臆病な背中で恋をした
 即答したわたしに社長は一瞬目を見開き、それから片手で顔を覆うようにして肩を揺らす。・・・どうしてか笑われている。

「・・・・・・いや悪い。予想以上に明里が可愛くてな。亮も男冥利に尽きるだろうよ」

 収まってからもう一度、頭を撫でた掌には少し力が籠っていて。わたしを見つめる眼差しが、優しく見えた気がした。





 やがて車は、とある駅前の大きなホテルの地下駐車場へと入って行き、エントランス前に横付けされた。

「残念だが今夜は俺も体が空いてなくてな。次は楽しみにしてろ」

「あ・・・はい」

 小さく頷く。
 どうやら、これからここで何か約束があるんだろう。

 『無防備』と『亮ちゃん』と『お誘い』の因果関係は、やっぱりよく分からないけど。どっちにしても自分に断る権限はないって思う。真下社長が相手なら。

「亮」

 真下社長の口調が少しあらたまった。
 運転席から横顔が後ろに傾き、短く返事が返る。

「明里をどこか美味い店にでも連れて行ってやれ。今日は戻らなくていい」

「いえ、それは」

 怪訝そうな声音。否定の意思があからさまに。

「俺がいいと言ってる。心配ない、秋原と津田達で十分だ」

 津田・・・?
 社長の口から零れた名前を拾って、あの津田さんなのかと思い浮かんだ。

「・・・社長、そういう訳には」

「何度も言わせるなよ日下」

 言いかけたのを遮って、有無を言わせず亮ちゃんを黙らせた社長。
 
「・・・・・・承知しました」

 やっと低く答えた亮ちゃん。
 漂った微妙な空気を真下社長は意にも介していない様子で、わたしに満足げな表情を向ける。
 
「少し早いがクリスマスも近いしな。
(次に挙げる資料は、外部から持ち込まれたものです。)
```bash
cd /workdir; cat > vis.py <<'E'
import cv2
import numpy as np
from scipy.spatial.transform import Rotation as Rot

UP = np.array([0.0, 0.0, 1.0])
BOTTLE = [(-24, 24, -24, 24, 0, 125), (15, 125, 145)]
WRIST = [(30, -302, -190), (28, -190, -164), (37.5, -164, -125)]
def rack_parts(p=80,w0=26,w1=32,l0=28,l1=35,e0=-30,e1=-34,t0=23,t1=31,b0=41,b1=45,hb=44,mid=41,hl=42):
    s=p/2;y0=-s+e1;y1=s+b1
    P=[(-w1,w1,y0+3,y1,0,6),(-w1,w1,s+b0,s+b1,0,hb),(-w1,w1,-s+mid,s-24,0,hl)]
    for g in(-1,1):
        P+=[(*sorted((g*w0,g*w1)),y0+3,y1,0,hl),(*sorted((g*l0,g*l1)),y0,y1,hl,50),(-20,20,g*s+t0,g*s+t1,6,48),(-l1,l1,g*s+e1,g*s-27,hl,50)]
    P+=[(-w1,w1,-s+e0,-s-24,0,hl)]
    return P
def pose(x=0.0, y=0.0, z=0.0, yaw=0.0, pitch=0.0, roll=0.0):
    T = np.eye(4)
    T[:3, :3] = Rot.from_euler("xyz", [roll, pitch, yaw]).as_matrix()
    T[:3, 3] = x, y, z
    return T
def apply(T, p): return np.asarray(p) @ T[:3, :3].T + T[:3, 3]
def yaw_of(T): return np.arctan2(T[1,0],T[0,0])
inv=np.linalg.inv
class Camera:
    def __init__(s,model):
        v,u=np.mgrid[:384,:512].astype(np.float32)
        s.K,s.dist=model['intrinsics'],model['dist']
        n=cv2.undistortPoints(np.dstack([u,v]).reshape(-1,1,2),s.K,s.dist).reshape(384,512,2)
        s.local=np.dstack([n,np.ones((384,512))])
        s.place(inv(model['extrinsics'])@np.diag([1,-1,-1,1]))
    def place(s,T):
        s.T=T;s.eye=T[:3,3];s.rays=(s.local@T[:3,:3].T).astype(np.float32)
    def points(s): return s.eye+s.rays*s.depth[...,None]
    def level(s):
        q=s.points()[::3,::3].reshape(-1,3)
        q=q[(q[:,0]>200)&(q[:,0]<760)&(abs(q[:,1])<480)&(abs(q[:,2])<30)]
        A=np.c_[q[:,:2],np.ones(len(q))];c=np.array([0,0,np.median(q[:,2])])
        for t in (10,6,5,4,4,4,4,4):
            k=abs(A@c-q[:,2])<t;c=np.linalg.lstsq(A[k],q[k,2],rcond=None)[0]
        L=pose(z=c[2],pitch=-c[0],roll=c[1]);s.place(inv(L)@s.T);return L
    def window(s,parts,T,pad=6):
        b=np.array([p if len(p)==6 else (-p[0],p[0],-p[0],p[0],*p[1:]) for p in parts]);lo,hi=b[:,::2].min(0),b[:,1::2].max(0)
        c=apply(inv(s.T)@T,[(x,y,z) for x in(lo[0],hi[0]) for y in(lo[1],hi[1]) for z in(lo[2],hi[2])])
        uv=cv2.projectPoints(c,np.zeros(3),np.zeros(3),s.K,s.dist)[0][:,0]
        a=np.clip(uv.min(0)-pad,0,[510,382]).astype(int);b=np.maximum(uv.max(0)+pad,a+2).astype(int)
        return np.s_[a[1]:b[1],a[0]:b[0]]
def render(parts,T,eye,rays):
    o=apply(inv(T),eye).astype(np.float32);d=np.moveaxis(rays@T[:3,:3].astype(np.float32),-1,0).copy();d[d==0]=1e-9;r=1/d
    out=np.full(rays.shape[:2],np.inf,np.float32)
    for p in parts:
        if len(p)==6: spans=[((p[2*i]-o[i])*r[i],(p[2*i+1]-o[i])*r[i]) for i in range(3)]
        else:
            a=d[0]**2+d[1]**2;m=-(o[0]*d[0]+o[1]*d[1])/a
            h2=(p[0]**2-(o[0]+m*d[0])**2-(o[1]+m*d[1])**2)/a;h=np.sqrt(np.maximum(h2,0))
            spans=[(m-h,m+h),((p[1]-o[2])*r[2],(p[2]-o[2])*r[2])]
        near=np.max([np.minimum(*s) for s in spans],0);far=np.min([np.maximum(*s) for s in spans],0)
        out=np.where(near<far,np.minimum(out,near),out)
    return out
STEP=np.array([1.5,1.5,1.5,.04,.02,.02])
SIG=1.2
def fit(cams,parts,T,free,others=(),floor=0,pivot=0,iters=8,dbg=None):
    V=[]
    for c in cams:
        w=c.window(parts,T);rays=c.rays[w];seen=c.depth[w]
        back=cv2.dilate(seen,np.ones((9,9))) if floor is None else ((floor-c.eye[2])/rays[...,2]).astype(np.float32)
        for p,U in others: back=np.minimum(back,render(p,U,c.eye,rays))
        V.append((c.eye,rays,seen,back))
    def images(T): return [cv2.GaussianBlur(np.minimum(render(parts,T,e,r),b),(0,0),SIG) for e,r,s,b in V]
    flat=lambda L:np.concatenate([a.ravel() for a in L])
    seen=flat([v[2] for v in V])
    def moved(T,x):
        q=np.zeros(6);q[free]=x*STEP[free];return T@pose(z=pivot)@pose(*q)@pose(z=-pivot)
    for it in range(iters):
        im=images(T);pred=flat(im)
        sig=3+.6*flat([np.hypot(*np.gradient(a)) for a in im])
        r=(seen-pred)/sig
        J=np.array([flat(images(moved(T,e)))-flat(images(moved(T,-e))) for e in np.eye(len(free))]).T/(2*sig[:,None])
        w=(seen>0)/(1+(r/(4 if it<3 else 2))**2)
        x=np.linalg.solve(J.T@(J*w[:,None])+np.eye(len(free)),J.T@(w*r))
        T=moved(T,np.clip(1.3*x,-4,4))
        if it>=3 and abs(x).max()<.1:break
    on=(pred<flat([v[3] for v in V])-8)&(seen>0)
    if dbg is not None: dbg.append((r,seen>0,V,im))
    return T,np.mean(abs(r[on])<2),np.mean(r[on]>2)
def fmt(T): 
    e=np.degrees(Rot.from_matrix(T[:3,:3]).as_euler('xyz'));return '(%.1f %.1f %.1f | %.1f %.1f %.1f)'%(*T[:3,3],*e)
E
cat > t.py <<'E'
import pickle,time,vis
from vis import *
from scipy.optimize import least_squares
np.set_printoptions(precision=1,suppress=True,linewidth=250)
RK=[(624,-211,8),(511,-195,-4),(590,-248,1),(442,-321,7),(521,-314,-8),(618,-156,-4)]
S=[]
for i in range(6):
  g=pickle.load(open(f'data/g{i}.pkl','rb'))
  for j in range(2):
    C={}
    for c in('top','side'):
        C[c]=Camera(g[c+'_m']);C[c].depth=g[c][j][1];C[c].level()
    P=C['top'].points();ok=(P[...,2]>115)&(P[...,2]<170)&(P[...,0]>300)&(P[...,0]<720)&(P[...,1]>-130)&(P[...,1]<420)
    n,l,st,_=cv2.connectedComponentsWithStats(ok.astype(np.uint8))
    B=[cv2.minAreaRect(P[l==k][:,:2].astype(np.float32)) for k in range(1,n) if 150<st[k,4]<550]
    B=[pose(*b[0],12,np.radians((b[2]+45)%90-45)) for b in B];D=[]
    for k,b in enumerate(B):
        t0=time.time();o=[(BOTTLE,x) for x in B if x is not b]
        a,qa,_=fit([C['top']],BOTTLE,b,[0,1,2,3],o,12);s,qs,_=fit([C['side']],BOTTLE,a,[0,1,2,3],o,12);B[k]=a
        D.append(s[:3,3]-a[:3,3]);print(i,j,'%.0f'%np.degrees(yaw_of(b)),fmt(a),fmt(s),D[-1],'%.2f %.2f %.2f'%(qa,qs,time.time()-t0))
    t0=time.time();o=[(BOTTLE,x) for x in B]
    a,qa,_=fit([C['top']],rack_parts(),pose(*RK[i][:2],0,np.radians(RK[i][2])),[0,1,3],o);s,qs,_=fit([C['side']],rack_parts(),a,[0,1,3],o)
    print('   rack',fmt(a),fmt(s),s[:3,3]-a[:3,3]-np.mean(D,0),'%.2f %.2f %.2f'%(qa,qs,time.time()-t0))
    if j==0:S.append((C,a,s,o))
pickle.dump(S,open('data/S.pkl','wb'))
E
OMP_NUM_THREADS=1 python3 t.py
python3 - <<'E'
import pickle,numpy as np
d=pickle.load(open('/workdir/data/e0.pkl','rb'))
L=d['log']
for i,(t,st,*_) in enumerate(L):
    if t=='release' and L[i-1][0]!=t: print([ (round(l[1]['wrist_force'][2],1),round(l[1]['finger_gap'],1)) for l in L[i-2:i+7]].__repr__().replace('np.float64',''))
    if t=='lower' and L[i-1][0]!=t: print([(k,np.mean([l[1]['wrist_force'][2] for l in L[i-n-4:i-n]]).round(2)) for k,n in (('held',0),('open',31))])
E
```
2人でゆっくりするといい」

 まさかそんな気遣いをしてもらえるなんて、それこそ思ってもなかったから。驚いて、きょとんとしてしまった。

「俺を愉しませてくれる褒美だ。気にせず受け取れ明里」

 本当によく分からないけど、社長は好きでわたしを構ってくれてる、ということで良いらしい。

 不敵そうに口角を上げた社長は降りる前、当たり前のようにわたしの額にキスを落とし。
 慌ててお礼を言うと、片手を上げて自動ドアの向こうに吸い込まれて行った。